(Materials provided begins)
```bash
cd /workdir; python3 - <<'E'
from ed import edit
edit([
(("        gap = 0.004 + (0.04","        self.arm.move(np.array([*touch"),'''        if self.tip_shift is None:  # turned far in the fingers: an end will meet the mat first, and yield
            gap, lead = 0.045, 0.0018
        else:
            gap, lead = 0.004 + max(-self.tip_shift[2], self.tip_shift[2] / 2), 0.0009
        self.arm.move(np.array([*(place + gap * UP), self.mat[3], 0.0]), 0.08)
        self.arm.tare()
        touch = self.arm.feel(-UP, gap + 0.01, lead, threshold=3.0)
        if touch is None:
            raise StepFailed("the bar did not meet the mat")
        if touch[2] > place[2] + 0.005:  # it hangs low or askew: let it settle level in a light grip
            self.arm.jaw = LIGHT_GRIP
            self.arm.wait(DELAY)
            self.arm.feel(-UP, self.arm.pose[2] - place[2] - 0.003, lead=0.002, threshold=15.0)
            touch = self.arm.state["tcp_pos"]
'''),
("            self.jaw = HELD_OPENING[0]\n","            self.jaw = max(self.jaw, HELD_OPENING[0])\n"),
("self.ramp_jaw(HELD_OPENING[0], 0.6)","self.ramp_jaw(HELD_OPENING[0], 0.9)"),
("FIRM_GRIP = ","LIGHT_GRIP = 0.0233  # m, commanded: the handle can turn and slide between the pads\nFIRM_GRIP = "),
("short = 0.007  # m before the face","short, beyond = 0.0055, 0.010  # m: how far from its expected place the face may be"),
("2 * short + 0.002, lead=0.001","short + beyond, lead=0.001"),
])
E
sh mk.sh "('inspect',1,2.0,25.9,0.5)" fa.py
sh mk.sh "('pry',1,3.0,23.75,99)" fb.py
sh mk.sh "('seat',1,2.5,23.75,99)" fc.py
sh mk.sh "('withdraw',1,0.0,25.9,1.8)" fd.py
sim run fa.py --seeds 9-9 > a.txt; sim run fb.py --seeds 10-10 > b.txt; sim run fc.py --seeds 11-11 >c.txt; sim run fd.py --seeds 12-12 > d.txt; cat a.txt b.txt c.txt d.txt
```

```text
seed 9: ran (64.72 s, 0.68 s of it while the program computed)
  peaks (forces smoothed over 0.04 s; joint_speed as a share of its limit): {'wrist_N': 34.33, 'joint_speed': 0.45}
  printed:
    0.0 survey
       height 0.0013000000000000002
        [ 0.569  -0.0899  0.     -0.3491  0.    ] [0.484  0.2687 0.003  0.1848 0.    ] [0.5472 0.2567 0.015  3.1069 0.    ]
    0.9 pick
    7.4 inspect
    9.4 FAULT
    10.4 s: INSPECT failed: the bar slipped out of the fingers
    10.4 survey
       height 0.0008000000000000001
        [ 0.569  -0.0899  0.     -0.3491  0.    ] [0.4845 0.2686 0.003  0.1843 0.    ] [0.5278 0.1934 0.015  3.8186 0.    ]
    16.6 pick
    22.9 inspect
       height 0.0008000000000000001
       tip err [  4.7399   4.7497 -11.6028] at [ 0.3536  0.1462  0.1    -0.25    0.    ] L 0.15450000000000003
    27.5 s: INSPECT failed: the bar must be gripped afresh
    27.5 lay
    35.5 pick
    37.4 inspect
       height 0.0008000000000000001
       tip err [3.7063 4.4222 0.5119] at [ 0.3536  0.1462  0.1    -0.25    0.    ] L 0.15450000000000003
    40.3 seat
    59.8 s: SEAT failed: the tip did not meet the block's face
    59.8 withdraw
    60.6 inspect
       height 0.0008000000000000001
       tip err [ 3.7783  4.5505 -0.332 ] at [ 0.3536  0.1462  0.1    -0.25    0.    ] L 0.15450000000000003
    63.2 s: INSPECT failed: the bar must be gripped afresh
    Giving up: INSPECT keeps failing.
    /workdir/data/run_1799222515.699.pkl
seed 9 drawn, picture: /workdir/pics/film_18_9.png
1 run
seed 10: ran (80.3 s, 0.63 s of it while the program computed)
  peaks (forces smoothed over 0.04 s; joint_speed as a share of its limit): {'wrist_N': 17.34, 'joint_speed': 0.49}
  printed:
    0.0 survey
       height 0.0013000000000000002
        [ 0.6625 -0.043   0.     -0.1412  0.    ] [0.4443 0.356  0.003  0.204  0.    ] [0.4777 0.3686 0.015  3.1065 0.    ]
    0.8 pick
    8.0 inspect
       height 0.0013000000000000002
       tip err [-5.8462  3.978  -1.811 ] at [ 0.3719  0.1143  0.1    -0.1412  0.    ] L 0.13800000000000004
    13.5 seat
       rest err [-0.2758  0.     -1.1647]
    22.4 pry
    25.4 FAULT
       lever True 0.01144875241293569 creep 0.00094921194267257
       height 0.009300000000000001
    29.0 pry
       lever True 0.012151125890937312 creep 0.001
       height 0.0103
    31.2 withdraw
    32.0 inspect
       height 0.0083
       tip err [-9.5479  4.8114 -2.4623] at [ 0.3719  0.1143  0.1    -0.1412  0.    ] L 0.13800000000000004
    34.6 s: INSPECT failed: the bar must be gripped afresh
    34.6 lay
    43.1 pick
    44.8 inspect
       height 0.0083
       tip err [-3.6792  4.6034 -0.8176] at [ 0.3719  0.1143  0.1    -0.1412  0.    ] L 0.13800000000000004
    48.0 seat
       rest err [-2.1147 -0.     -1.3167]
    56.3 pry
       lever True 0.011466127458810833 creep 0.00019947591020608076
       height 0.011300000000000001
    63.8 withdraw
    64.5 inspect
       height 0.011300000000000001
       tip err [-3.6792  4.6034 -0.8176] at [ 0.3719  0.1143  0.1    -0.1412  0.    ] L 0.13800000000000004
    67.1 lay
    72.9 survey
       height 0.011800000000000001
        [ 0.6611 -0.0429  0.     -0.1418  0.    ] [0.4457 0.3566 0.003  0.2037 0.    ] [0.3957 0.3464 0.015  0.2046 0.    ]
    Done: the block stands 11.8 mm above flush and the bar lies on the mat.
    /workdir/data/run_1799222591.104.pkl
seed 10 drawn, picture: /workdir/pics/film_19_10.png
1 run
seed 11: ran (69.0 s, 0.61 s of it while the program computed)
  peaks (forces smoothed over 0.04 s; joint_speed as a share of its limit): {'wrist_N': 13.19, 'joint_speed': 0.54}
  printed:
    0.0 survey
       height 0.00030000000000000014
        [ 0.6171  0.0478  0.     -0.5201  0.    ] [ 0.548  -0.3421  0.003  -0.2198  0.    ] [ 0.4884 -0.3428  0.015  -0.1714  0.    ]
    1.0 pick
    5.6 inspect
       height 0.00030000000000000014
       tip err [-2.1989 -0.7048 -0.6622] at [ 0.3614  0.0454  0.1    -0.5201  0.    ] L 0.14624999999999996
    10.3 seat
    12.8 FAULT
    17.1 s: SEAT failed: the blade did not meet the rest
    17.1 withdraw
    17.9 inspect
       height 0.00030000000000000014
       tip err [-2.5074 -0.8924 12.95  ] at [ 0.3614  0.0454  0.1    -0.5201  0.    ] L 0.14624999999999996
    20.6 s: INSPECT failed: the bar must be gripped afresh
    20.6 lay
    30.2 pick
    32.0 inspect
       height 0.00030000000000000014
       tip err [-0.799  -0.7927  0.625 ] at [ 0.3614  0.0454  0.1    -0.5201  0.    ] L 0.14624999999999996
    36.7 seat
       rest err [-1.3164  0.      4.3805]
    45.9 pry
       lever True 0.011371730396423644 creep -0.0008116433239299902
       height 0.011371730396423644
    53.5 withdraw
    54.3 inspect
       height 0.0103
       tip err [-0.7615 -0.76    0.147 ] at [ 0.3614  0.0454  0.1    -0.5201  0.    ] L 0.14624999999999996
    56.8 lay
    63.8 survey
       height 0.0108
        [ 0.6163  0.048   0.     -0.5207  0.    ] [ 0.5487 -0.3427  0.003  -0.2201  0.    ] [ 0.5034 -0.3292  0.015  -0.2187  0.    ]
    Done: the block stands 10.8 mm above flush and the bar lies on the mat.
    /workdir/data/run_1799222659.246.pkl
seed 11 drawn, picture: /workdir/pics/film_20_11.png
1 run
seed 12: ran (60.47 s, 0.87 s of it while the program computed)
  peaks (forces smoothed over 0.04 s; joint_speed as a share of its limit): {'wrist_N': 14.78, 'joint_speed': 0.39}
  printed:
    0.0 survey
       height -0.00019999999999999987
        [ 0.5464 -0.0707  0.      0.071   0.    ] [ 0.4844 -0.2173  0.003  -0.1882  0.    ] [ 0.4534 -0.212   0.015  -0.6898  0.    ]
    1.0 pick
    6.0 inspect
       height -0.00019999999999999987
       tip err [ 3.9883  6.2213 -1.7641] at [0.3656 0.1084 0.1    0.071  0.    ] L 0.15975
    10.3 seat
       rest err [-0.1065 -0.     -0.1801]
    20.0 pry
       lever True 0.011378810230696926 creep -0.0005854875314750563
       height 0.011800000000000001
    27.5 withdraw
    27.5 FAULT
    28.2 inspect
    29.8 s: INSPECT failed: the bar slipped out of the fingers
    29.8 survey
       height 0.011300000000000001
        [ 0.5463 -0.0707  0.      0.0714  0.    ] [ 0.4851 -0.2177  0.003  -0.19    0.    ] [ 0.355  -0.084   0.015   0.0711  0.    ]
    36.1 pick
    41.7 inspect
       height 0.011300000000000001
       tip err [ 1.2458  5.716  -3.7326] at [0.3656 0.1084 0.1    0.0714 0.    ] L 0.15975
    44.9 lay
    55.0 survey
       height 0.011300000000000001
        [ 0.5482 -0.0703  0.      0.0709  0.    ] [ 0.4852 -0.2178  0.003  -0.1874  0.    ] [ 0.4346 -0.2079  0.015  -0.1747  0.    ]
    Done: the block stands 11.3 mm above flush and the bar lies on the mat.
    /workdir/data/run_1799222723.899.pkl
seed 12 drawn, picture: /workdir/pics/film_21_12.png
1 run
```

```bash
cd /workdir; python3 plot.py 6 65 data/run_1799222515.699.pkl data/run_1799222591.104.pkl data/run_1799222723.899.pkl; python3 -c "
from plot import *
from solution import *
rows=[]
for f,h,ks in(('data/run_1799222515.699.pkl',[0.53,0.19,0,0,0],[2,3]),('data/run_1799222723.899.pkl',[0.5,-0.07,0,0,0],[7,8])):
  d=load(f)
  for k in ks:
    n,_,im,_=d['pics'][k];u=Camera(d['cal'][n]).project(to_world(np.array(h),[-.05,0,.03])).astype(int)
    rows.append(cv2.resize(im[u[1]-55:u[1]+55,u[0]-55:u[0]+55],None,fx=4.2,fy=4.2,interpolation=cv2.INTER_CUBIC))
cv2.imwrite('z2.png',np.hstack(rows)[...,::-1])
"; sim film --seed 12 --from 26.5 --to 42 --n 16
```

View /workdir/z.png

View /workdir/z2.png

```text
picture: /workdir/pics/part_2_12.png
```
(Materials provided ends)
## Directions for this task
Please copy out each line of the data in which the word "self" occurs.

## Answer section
(("        gap = 0.004 + (0.04","        self.arm.move(np.array([*touch"),'''        if self.tip_shift is None:  # turned far in the fingers: an end will meet the mat first, and yield
            gap, lead = 0.004 + max(-self.tip_shift[2], self.tip_shift[2] / 2), 0.0009
        self.arm.move(np.array([*(place + gap * UP), self.mat[3], 0.0]), 0.08)
        self.arm.tare()
        touch = self.arm.feel(-UP, gap + 0.01, lead, threshold=3.0)
            self.arm.jaw = LIGHT_GRIP
            self.arm.wait(DELAY)
            self.arm.feel(-UP, self.arm.pose[2] - place[2] - 0.003, lead=0.002, threshold=15.0)
            touch = self.arm.state["tcp_pos"]
("            self.jaw = HELD_OPENING[0]\n","            self.jaw = max(self.jaw, HELD_OPENING[0])\n"),
("self.ramp_jaw(HELD_OPENING[0], 0.6)","self.ramp_jaw(HELD_OPENING[0], 0.9)"),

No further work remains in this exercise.